When the specimen is compressed and tissue cells are not destroyed, the amount of the interstitial fluid in the specimen decreases, but its composition does not change. Consequently, the scattering cross section does not change, and changes in the scattering coefficient should be caused by a change in the volume fraction of the scatterers in the tissue. In this case, the relative change in the luminescence intensity at different wavelengths should be the same, if the removal of the fluid is not accompanied by a change in the absorption coefficient. Based on the results from Table 2, we have calculated the relative RI (m) for the wavelengths shown in the table. The value of the relative RI varies slightly with wavelength (within 1.06–1.07). At the same time, the absorption coefficient is small in the 520–530 and 600–650nm ranges and rather large in the 540–560nm range due to the absorption of hemoglobin.
We analyzed the behavior of the intensity ratios of the UCNP luminescence in the spectral regions of strong and weak absorption. For the case of weak absorption, in Fig. 5 the intensity ratios (I1∕I2) of luminescence bands peaking at 526 and 519nm in Fig. 5(a) and at 659 and 656nm in Fig. 5(a) have been plotted as a function of time of pressure application to the muscle tissue specimens. In Fig. 6, similar dependences are plotted for luminescence bands peaking at 548 and 656nm (the regions of strong and weak absorption, respectively).

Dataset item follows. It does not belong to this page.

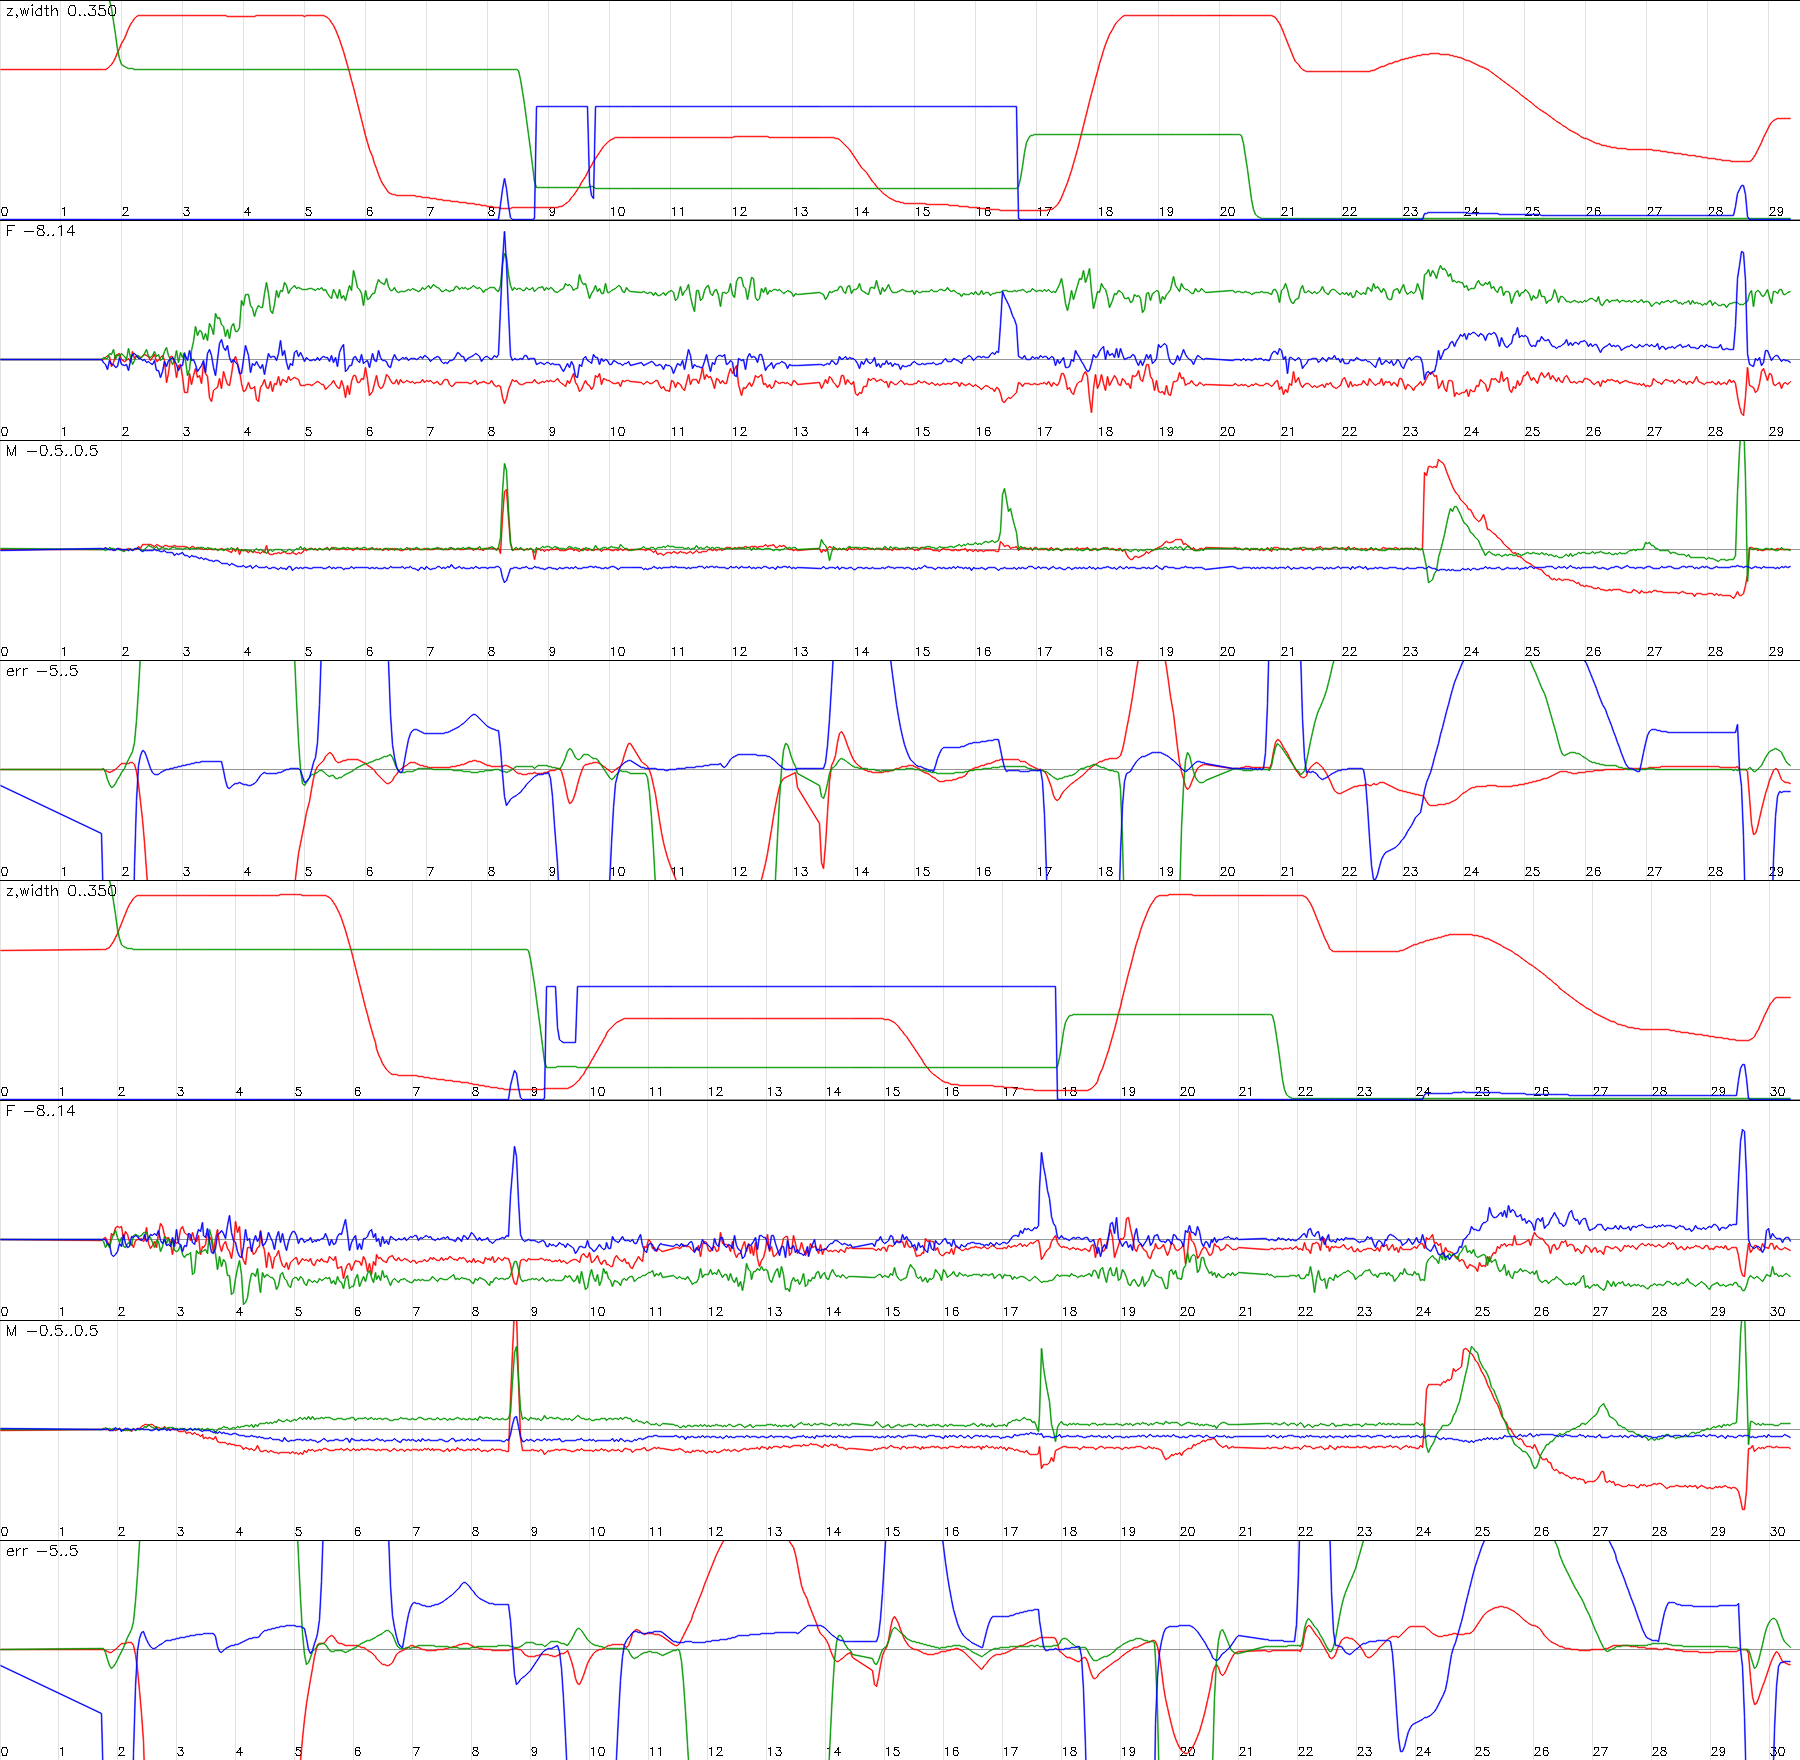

Fig. 5. Intensity ratios of the UCNP luminescence bands peaking at (a) 526 and 519nm and (b) 659 and 656nm versus time of pressure application to the muscle tissue specimens.

Fig. 6. Intensity ratios of the UCNP luminescence bands peaking at 548 and 656nm versus time of pressure application to the muscle tissue specimens.
It is apparent from Fig. 5 that applying pressure does not affect the luminescence intensity ratio. This does not happen even after the application of pressure, which, in our opinion, leads to the destruction of the cell walls and a sharp clearing of the tissue. This is because the intracellular fluid has the same RI as the interstitial fluid. In this case, a sharp clearing occurs due to a change in the specimen thickness during cell deformation.
It is apparent from Fig. 6 that the clearing occurs faster at 548nm than at 656nm. This is due to the change in absorption at 548nm due to the removal of hemoglobin. The difference in the dependences for different specimens is explained by the difference in their thickness. Similar to Fig. 5, no change in the dynamics of the dependences is observed when the threshold of cell destruction is exceeded.
4. Conclusion
It has been shown that the proposed technique using UCNPs is suitable for studying the dynamics of the optical clearing of biological tissue under external pressure. It is also possible to register the moment of destruction of the cell walls when the required pressure is reached. The technique makes it possible to monitor separately the clearing caused by pressure and due to the change in absorption in the sample. To do this, you need to choose different wavelengths. The advantage of using UCNPs is the presence of several bands in their luminescence spectra, located both at close wavelengths and far apart.
Conflict of Interest
The authors declare to have no conflict of interest.
Acknowledgment
This work was supported by the Russian Science Foundation, project no. 19-12-00118.